Balthazer Napoleon Bourbon III is a stocky, brown-skinned lawyer who lives in Bhopal, India in a 2,800-square-meter (30,000 ft2) compound that also serves as a school, and he doesn’t speak a word of French. His schoolteacher wife Elisha and his three children don’t speak French either, but the entire family has French names and practices Catholicism in an area populated largely by Hindus and Muslims. Until the 1992–1993 riots, his law office employed both Hindus and Muslims, but he has since scaled back his practice. This reduction in his law practice is probably necessary, as his attention has focused on his Bourbon ancestors in recent years, and even distant European royal relatives have taken notice of the man.

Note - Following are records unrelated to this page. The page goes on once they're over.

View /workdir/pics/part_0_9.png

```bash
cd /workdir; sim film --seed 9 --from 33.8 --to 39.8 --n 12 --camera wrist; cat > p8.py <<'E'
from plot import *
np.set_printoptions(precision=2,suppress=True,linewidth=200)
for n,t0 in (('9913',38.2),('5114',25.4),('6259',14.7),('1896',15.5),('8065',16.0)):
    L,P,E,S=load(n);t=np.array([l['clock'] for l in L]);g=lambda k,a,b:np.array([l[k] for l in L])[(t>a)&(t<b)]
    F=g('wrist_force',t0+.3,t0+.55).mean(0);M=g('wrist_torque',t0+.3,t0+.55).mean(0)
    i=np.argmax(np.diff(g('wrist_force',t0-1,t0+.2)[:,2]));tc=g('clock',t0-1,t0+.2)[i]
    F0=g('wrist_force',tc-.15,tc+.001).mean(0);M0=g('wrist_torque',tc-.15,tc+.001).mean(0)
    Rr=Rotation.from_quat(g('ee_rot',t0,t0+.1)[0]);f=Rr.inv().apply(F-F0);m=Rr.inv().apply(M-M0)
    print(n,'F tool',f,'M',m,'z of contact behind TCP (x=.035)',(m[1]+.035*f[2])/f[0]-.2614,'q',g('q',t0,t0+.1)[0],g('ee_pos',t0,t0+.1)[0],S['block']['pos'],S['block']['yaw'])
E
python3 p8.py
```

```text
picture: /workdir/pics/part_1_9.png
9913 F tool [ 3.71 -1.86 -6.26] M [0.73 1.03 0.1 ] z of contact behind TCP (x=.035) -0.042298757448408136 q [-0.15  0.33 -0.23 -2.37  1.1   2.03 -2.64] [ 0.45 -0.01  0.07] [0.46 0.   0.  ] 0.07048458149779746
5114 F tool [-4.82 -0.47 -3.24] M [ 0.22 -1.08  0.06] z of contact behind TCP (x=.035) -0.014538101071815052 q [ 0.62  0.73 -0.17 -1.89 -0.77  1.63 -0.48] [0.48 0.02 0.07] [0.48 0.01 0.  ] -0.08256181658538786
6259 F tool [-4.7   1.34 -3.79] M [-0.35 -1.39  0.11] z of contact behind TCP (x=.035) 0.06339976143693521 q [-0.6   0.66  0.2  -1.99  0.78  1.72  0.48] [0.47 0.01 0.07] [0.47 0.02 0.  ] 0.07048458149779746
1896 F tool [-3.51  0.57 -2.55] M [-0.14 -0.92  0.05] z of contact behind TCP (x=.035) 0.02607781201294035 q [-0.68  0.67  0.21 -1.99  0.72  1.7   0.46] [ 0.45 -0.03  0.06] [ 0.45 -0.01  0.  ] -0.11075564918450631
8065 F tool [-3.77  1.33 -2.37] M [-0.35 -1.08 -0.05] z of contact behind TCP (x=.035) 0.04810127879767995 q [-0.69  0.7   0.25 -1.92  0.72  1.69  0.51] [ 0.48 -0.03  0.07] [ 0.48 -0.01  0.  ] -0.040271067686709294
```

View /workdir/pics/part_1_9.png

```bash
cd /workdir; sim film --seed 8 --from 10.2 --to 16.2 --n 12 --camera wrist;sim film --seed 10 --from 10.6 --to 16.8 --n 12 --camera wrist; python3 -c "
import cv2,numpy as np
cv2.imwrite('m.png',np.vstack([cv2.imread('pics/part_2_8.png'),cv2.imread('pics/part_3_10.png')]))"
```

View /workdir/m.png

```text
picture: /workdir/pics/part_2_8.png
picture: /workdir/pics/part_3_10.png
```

How did the Bourbons end up in India? Back in the 16th century, the nephew of Henry IV of France, Jean-Phillipe had a spat of trouble. During a duel, he killed a relative, and he desired to escape retribution. His fleeing led to even more hardship. Pirates kidnapped and sold him into slavery in Egypt. Later, the Ethiopian army conscripted him. Somehow, he was able to make it to Goa in 1560, where he began his service to the Mughal rulers of India. His descendants continued in service until the collapse of the Mughal Empire in the mid-18th century. These Bourbon Indians then decided to journey southward to the Bhopal state, where they rose in prominence.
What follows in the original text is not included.